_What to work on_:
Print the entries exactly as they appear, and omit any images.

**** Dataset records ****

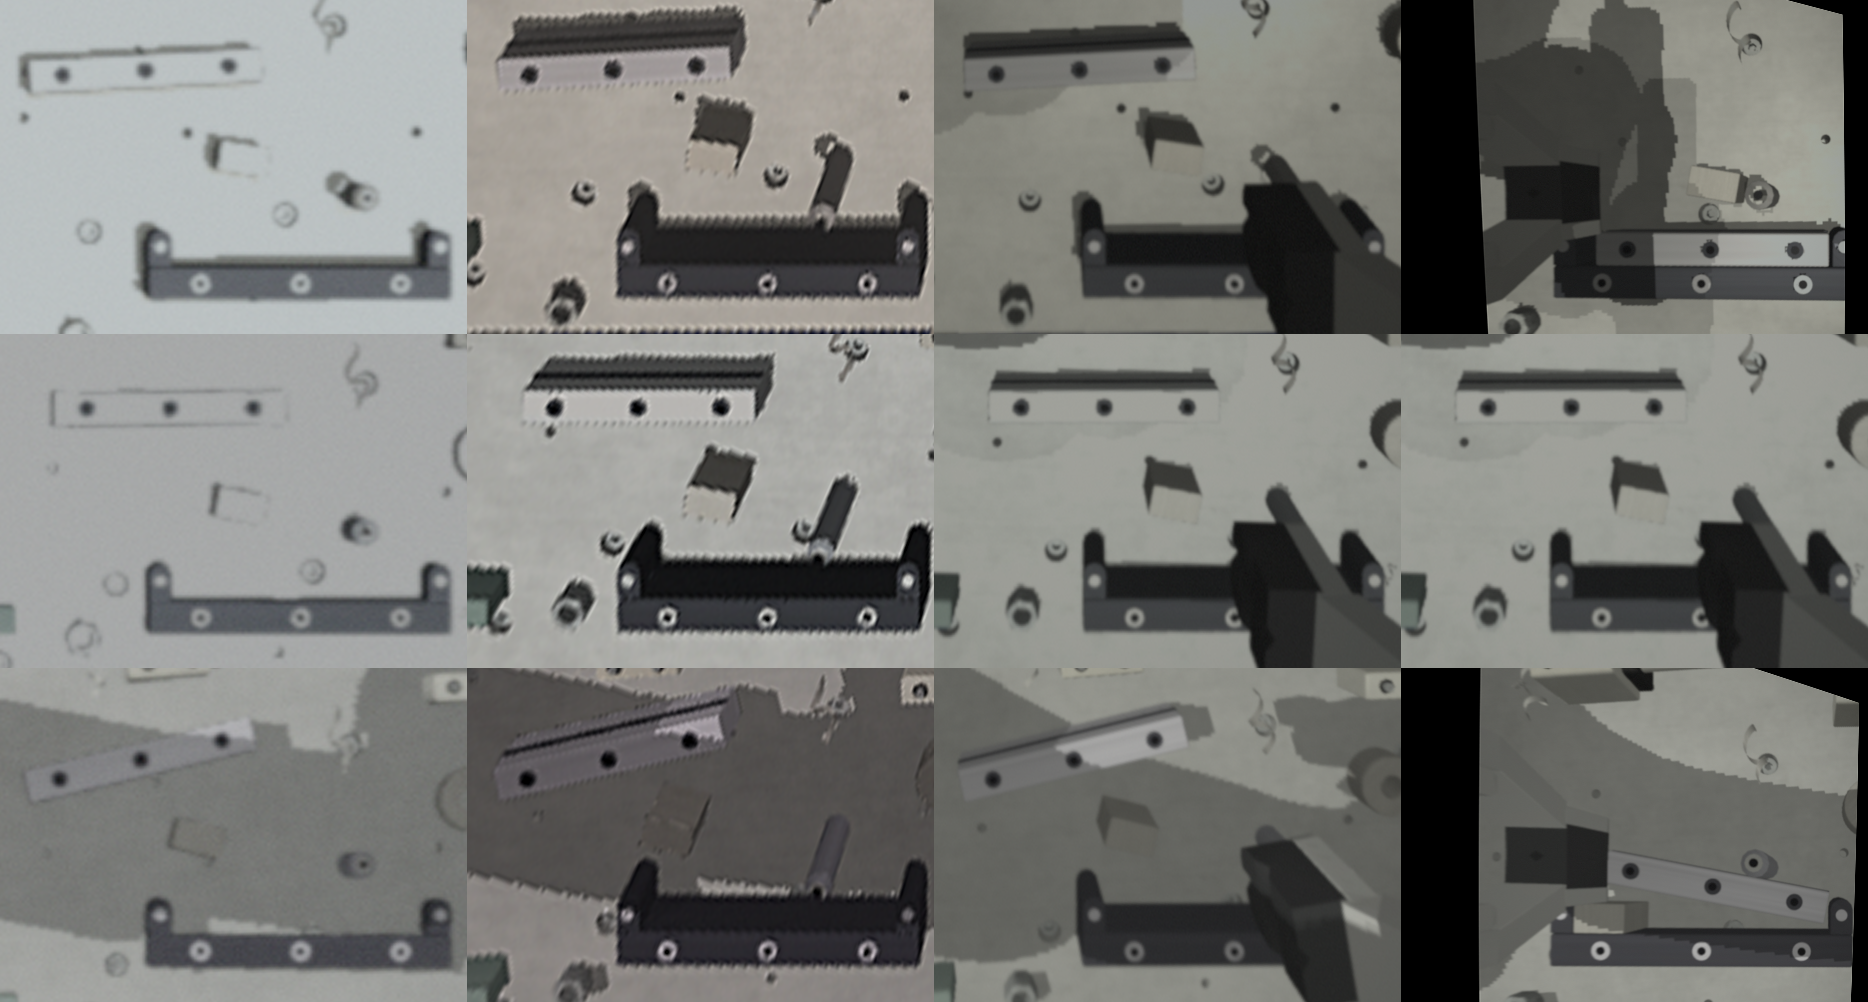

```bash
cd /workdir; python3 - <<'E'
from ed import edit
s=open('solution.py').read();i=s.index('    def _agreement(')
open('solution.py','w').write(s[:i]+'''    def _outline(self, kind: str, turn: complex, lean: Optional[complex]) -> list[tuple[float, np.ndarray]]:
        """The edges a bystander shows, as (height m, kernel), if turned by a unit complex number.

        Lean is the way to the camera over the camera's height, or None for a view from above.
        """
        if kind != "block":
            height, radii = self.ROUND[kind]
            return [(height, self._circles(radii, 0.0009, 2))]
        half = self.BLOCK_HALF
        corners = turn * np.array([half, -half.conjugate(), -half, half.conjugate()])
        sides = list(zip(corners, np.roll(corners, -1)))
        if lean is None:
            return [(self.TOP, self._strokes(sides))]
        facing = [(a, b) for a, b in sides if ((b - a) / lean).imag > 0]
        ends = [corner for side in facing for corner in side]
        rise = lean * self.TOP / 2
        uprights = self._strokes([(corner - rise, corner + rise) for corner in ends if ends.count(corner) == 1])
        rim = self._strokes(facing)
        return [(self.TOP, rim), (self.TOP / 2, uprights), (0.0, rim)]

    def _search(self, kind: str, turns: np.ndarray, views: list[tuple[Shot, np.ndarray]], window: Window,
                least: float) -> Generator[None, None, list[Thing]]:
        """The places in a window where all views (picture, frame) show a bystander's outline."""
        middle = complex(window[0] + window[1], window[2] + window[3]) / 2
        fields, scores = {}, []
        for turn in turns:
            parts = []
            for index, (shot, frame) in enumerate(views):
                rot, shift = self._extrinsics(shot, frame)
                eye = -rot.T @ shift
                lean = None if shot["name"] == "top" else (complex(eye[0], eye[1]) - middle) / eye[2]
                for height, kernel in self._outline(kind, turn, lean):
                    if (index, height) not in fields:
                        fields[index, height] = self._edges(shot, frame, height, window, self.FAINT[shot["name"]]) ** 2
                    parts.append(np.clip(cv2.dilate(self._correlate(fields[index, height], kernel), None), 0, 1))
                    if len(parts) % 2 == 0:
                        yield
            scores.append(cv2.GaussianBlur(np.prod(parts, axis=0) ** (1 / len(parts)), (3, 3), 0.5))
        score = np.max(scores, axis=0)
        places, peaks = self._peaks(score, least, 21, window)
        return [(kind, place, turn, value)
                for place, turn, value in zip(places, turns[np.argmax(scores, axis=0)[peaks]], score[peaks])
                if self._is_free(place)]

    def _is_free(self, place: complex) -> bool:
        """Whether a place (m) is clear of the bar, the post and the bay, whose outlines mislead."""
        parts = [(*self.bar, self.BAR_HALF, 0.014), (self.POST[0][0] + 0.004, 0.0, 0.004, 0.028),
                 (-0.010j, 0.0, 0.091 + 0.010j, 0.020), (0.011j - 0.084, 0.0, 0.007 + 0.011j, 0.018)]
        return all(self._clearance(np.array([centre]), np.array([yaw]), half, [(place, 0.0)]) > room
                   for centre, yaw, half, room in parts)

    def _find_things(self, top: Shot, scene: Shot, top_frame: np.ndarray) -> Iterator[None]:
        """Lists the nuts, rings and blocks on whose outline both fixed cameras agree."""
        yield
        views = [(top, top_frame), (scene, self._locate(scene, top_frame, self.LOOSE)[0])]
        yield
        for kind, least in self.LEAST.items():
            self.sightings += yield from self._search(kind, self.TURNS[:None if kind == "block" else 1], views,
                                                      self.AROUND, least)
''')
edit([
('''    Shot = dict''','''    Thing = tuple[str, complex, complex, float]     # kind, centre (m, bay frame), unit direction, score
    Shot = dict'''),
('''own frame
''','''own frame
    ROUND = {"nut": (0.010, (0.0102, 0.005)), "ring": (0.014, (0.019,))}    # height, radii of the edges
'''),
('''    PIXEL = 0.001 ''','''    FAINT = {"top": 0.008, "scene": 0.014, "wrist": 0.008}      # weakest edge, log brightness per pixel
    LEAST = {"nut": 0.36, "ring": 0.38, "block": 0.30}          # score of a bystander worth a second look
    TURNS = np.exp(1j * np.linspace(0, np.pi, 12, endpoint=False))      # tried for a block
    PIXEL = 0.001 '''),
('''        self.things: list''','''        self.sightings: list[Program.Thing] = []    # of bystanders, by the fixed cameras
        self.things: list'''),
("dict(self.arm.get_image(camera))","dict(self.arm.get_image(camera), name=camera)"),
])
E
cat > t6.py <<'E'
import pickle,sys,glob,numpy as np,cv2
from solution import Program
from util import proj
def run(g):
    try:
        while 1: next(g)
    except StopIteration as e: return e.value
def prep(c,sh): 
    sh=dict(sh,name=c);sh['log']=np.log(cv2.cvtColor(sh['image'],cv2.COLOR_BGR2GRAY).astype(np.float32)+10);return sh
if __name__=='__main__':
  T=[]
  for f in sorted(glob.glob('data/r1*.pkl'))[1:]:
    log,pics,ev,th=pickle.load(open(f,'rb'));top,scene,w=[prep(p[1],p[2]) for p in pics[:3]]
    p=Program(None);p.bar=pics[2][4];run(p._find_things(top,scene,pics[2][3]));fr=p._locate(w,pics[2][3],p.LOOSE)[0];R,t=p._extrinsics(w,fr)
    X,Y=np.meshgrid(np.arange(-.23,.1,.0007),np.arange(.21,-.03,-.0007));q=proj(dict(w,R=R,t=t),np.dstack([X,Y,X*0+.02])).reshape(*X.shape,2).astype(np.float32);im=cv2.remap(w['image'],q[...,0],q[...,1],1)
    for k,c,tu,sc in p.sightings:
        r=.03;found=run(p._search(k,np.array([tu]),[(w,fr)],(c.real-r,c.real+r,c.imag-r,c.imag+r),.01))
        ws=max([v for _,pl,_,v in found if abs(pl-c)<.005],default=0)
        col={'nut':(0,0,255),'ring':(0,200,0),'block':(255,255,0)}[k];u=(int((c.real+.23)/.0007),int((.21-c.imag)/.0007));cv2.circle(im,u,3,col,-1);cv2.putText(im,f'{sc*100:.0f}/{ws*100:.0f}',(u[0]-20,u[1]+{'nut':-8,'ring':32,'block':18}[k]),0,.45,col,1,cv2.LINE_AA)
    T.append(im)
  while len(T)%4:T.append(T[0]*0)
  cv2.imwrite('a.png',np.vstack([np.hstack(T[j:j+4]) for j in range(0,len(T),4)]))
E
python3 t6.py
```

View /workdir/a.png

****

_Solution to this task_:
```bash
cd /workdir; python3 - <<'E'
from ed import edit
s=open('solution.py').read();i=s.index('    def _agreement(')
open('solution.py','w').write(s[:i]+'''    def _outline(self, kind: str, turn: complex, lean: Optional[complex]) -> list[tuple[float, np.ndarray]]:
        """The edges a bystander shows, as (height m, kernel), if turned by a unit complex number.

        Lean is the way to the camera over the camera's height, or None for a view from above.
        """
        if kind != "block":
            height, radii = self.ROUND[kind]
            return [(height, self._circles(radii, 0.0009, 2))]
        half = self.BLOCK_HALF
        corners = turn * np.array([half, -half.conjugate(), -half, half.conjugate()])
        sides = list(zip(corners, np.roll(corners, -1)))
        if lean is None:
            return [(self.TOP, self._strokes(sides))]
        facing = [(a, b) for a, b in sides if ((b - a) / lean).imag > 0]
        ends = [corner for side in facing for corner in side]
        rise = lean * self.TOP / 2
        uprights = self._strokes([(corner - rise, corner + rise) for corner in ends if ends.count(corner) == 1])
        rim = self._strokes(facing)
        return [(self.TOP, rim), (self.TOP / 2, uprights), (0.0, rim)]

    def _search(self, kind: str, turns: np.ndarray, views: list[tuple[Shot, np.ndarray]], window: Window,
                least: float) -> Generator[None, None, list[Thing]]:
        """The places in a window where all views (picture, frame) show a bystander's outline."""
        middle = complex(window[0] + window[1], window[2] + window[3]) / 2
        fields, scores = {}, []
        for turn in turns:
            parts = []
            for index, (shot, frame) in enumerate(views):
                rot, shift = self._extrinsics(shot, frame)
                eye = -rot.T @ shift
                lean = None if shot["name"] == "top" else (complex(eye[0], eye[1]) - middle) / eye[2]
                for height, kernel in self._outline(kind, turn, lean):
                    if (index, height) not in fields:
                        fields[index, height] = self._edges(shot, frame, height, window, self.FAINT[shot["name"]]) ** 2
                    parts.append(np.clip(cv2.dilate(self._correlate(fields[index, height], kernel), None), 0, 1))
                    if len(parts) % 2 == 0:
                        yield
            scores.append(cv2.GaussianBlur(np.prod(parts, axis=0) ** (1 / len(parts)), (3, 3), 0.5))
        score = np.max(scores, axis=0)
        places, peaks = self._peaks(score, least, 21, window)
        return [(kind, place, turn, value)
                for place, turn, value in zip(places, turns[np.argmax(scores, axis=0)[peaks]], score[peaks])
                if self._is_free(place)]

    def _is_free(self, place: complex) -> bool:
        """Whether a place (m) is clear of the bar, the post and the bay, whose outlines mislead."""
        parts = [(*self.bar, self.BAR_HALF, 0.014), (self.POST[0][0] + 0.004, 0.0, 0.004, 0.028),
                 (-0.010j, 0.0, 0.091 + 0.010j, 0.020), (0.011j - 0.084, 0.0, 0.007 + 0.011j, 0.018)]
        return all(self._clearance(np.array([centre]), np.array([yaw]), half, [(place, 0.0)]) > room
                   for centre, yaw, half, room in parts)

    def _find_things(self, top: Shot, scene: Shot, top_frame: np.ndarray) -> Iterator[None]:
        """Lists the nuts, rings and blocks on whose outline both fixed cameras agree."""
        yield
        views = [(top, top_frame), (scene, self._locate(scene, top_frame, self.LOOSE)[0])]
        yield
        for kind, least in self.LEAST.items():
            self.sightings += yield from self._search(kind, self.TURNS[:None if kind == "block" else 1], views,
                                                      self.AROUND, least)
''')
edit([
('''    Shot = dict''','''    Thing = tuple[str, complex, complex, float]     # kind, centre (m, bay frame), unit direction, score
    Shot = dict'''),
('''own frame
''','''own frame
    ROUND = {"nut": (0.010, (0.0102, 0.005)), "ring": (0.014, (0.019,))}    # height, radii of the edges
'''),
('''    PIXEL = 0.001 ''','''    FAINT = {"top": 0.008, "scene": 0.014, "wrist": 0.008}      # weakest edge, log brightness per pixel
    LEAST = {"nut": 0.36, "ring": 0.38, "block": 0.30}          # score of a bystander worth a second look
    TURNS = np.exp(1j * np.linspace(0, np.pi, 12, endpoint=False))      # tried for a block
    PIXEL = 0.001 '''),
('''        self.things: list''','''        self.sightings: list[Program.Thing] = []    # of bystanders, by the fixed cameras
        self.things: list'''),
("dict(self.arm.get_image(camera))","dict(self.arm.get_image(camera), name=camera)"),
])
E
cat > t6.py <<'E'
import pickle,sys,glob,numpy as np,cv2
from solution import Program
from util import proj
def run(g):
    try:
        while 1: next(g)
    except StopIteration as e: return e.value
def prep(c,sh): 
    sh=dict(sh,name=c);sh['log']=np.log(cv2.cvtColor(sh['image'],cv2.COLOR_BGR2GRAY).astype(np.float32)+10);return sh
if __name__=='__main__':
  T=[]
  for f in sorted(glob.glob('data/r1*.pkl'))[1:]:
    log,pics,ev,th=pickle.load(open(f,'rb'));top,scene,w=[prep(p[1],p[2]) for p in pics[:3]]
    p=Program(None);p.bar=pics[2][4];run(p._find_things(top,scene,pics[2][3]));fr=p._locate(w,pics[2][3],p.LOOSE)[0];R,t=p._extrinsics(w,fr)
    X,Y=np.meshgrid(np.arange(-.23,.1,.0007),np.arange(.21,-.03,-.0007));q=proj(dict(w,R=R,t=t),np.dstack([X,Y,X*0+.02])).reshape(*X.shape,2).astype(np.float32);im=cv2.remap(w['image'],q[...,0],q[...,1],1)
    for k,c,tu,sc in p.sightings:
        r=.03;found=run(p._search(k,np.array([tu]),[(w,fr)],(c.real-r,c.real+r,c.imag-r,c.imag+r),.01))
        ws=max([v for _,pl,_,v in found if abs(pl-c)<.005],default=0)
        col={'nut':(0,0,255),'ring':(0,200,0),'block':(255,255,0)}[k];u=(int((c.real+.23)/.0007),int((.21-c.imag)/.0007));cv2.circle(im,u,3,col,-1);cv2.putText(im,f'{sc*100:.0f}/{ws*100:.0f}',(u[0]-20,u[1]+{'nut':-8,'ring':32,'block':18}[k]),0,.45,col,1,cv2.LINE_AA)
    T.append(im)
  while len(T)%4:T.append(T[0]*0)
  cv2.imwrite('a.png',np.vstack([np.hstack(T[j:j+4]) for j in range(0,len(T),4)]))
E
python3 t6.py
```

View /workdir/a.png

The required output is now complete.